Design 16 focus groups were conducted across the UK between November 2014 and February 2015, with 83 teenagers aged 14–17. All discussions were digitally recorded, transcribed verbatim, imported into NVivo 10 and thematically analysed.
Results Teenagers generally agreed that e-cigarettes are useful products for smokers, including teenage smokers, to quit or reduce traditional cigarette use. Concerns were expressed about lack of information on their precise ingredients and any unknown risks for users and bystanders. However, teenagers typically viewed e-cigarettes as substantially less harmful than traditional cigarettes. They perceived e-cigarettes as attractive, with products described as ‘fun’ and having ‘great flavourings’. Seeing websites or social media featuring e-cigarettes, especially YouTube ‘vaping tricks’, prompted some experimentation and imitation. E-cigarettes were used in a variety of situations, including at parties or when they could not smoke traditional cigarettes. A very few participants suggested covert use was a possibility and that e-cigarettes might help maintain a fledgling nicotine habit.
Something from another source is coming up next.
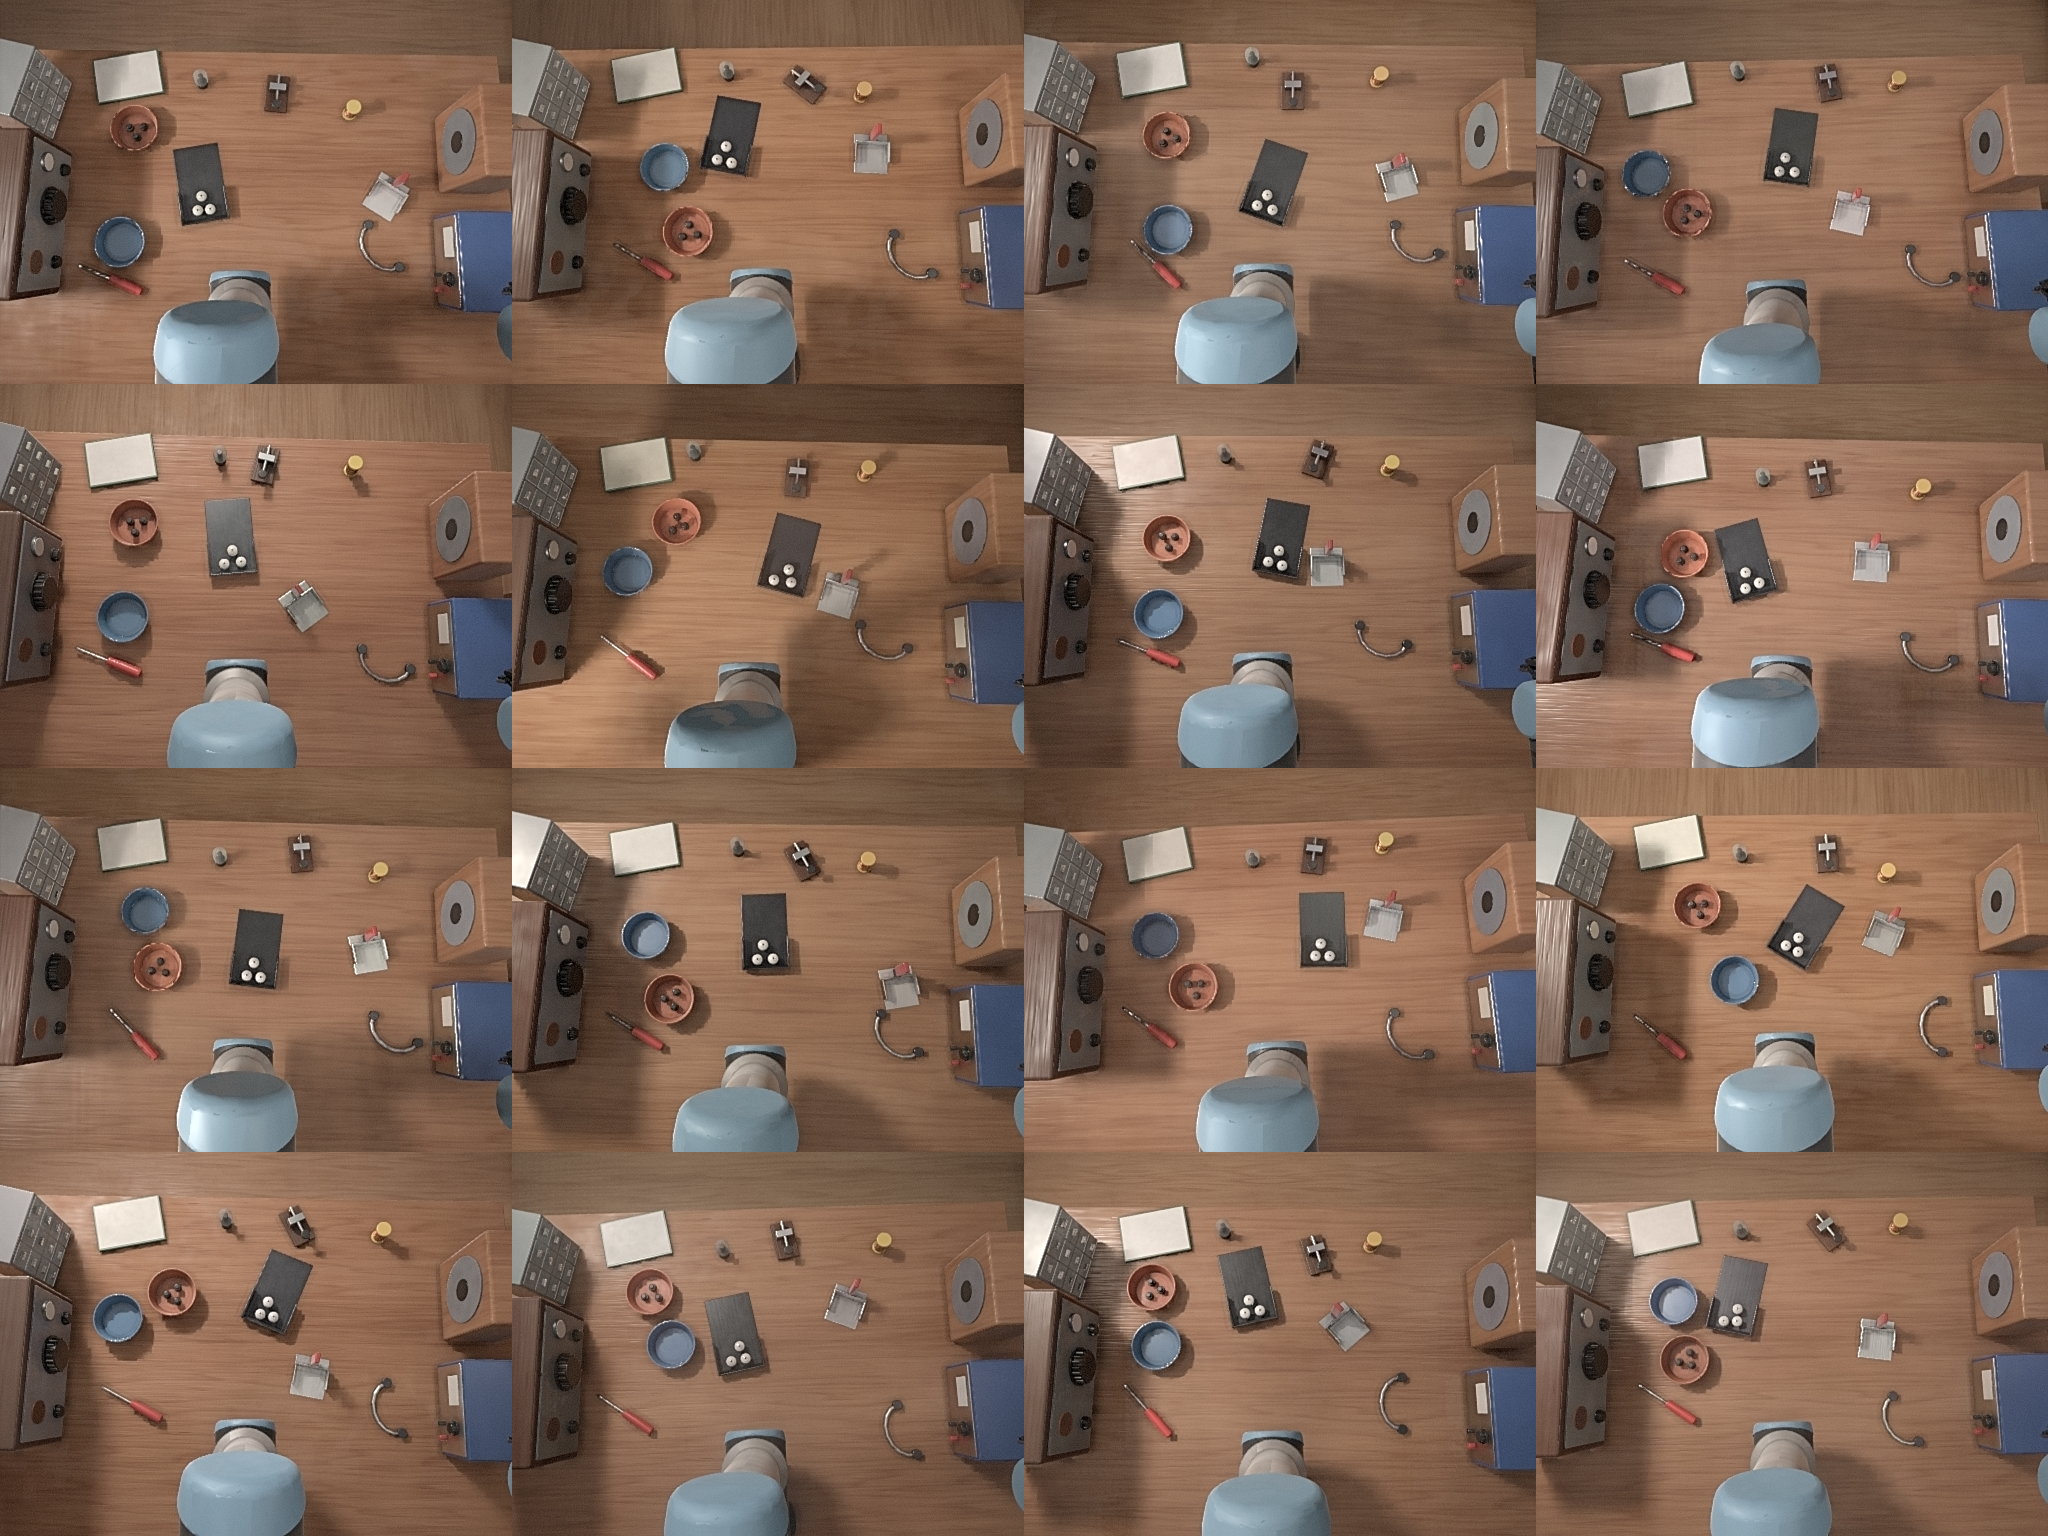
Conclusions Teenagers support the use of e-cigarettes as smoking cessation aids for established adult smokers. However, they engage with these products differently from adults, with the novel hypothesis that covert use could potentially reinforce traditional cigarette smoking requiring further investigation. Policy responses should more clearly meet the needs of young people, as well as helping established adult smokers.
- E-cigarettes
- vaping
- teenagers
- understandings
- smoking
This is an Open Access article distributed in accordance with the terms of the Creative Commons Attribution (CC BY 4.0) license, which permits others to distribute, remix, adapt and build upon this work, for commercial use, provided the original work is properly cited. See: http://creativecommons.org/licenses/by/4.0/
Statistics from Altmetric.com
Footnotes
Contributors SH and SVK conceived of the study and initiated the study design. FT collected the data and coded it with SH, HW, HS and SVK. SH and FT conducted the analysis and SH prepared the initial draft of the paper. All authors contributed to redrafting, and approving the final manuscript.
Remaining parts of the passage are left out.